I have been using MikroTik RouterOS as a transparent bandwidth shaper and P2P controller for some time. All of this is being done with bridged ports.
Now I decided to set up a regular ol’ router, and it is not working.
I am certain I have missed something simple, but I am not sure what.
The computer is a VIA Mini-ITX motherboard with 2 onboard NICs. It has a RouterBord 44 to give me another 4.
I can use private net masqed to internet and surf the web through any combination of ports. So I know the ports are working.
When I try to set up the router with two private nets on two separate interfaces, each net can ping the router, and the router can ping each net, but the nets can not ping through the router to each other.
At present I have:
ether1 192.168.5.7/24
ether3 192.168.3.7/24
One computer connected to ether1 has the address of 192.168.5.11, and a different computer connected to ether3 has the address of 192.168.3.3.
At one point I also had an internet feed tooked to ether2 for testing, but that does not exist at this point.
Only the defaults it creates are set up.

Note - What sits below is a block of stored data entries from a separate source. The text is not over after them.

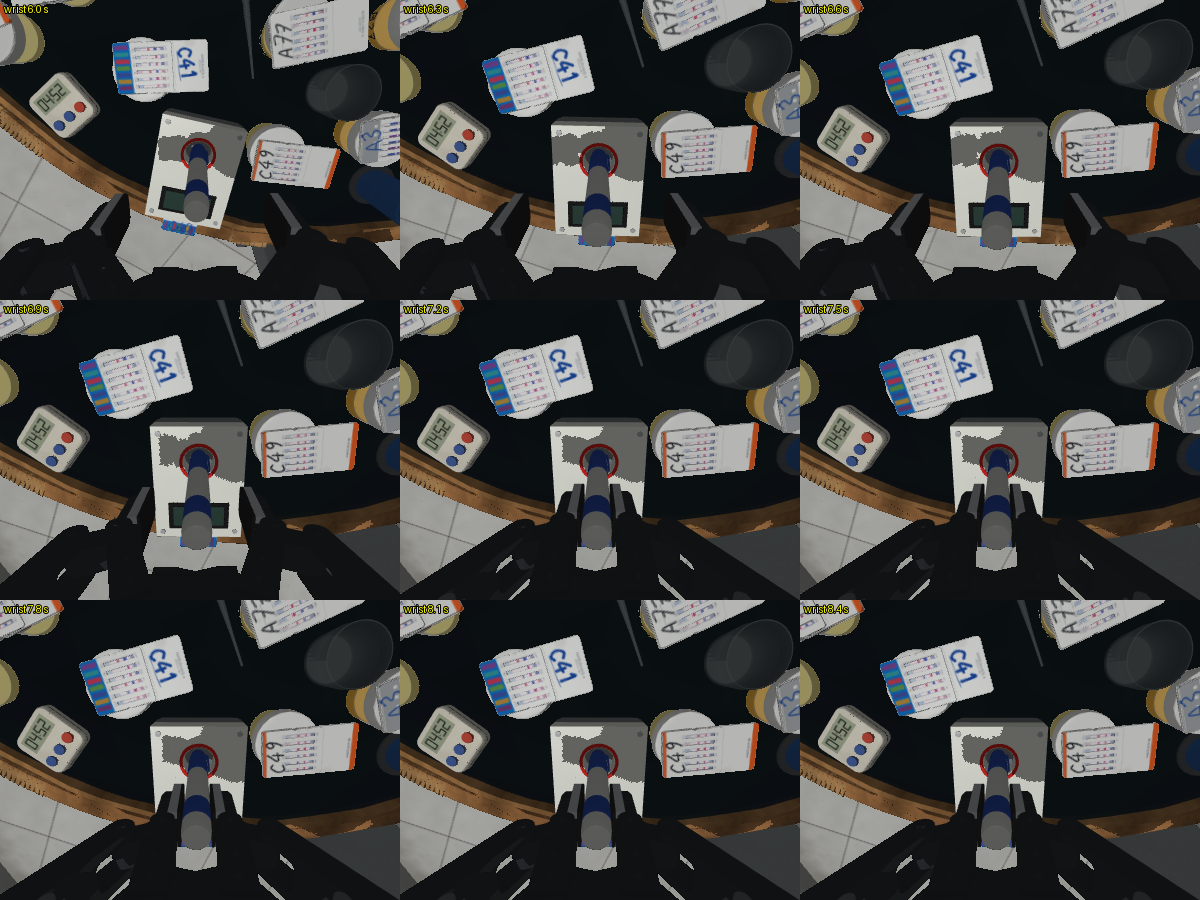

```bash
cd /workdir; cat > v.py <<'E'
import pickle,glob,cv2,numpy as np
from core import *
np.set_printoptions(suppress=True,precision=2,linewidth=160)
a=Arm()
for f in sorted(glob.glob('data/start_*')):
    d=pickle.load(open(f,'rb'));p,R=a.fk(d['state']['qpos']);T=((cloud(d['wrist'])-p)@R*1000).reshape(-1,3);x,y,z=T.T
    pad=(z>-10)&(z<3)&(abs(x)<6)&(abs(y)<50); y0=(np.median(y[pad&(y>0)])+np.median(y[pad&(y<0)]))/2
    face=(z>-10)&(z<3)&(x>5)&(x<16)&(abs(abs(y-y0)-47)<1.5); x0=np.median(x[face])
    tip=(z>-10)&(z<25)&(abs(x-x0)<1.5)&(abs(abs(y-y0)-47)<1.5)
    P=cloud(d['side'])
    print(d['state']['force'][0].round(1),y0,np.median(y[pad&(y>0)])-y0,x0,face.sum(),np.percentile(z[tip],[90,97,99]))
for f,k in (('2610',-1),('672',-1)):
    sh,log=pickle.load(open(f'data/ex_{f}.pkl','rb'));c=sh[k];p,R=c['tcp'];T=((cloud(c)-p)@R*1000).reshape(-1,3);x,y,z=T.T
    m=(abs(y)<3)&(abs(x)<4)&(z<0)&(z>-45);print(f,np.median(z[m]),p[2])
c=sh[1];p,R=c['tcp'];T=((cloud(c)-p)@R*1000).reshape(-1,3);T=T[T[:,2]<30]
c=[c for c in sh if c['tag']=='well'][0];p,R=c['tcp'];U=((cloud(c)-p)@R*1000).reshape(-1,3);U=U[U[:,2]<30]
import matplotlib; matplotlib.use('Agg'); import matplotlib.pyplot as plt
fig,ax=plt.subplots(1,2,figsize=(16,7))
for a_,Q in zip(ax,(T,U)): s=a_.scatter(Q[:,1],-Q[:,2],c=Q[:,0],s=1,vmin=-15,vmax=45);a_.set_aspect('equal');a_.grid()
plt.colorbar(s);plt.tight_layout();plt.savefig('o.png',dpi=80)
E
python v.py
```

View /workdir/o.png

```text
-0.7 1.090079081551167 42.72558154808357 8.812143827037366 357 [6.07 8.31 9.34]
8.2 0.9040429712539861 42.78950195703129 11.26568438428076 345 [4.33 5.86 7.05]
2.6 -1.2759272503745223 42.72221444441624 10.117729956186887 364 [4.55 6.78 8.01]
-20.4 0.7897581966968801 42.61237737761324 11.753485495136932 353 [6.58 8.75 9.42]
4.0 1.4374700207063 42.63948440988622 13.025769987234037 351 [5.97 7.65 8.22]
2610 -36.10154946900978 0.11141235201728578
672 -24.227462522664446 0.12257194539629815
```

This is because I reset the machine in case I had made some other mistake.
I have tried the instructions under “Routs, Equal Cost Multipath Routing, Policy Routing.” I even set the system up as shown in the example there.
The units came with 2.8.16, which I tried this under many times. I then upgraded to 2.8.19 and have still had no luck.
I do not see why I am having trouble with it. I have done this before in a Cisco with simple commands like:
ip route 192.168.3.0 255.255.255.0 FastEthernet0/0
ip route 192.168.5.0 255.255.255.0 FastEthernet1/0
That routes all traffic for the IP blocks in question to a specific interface.
I believe the MikroTik can do something similar if I just knew the syntax.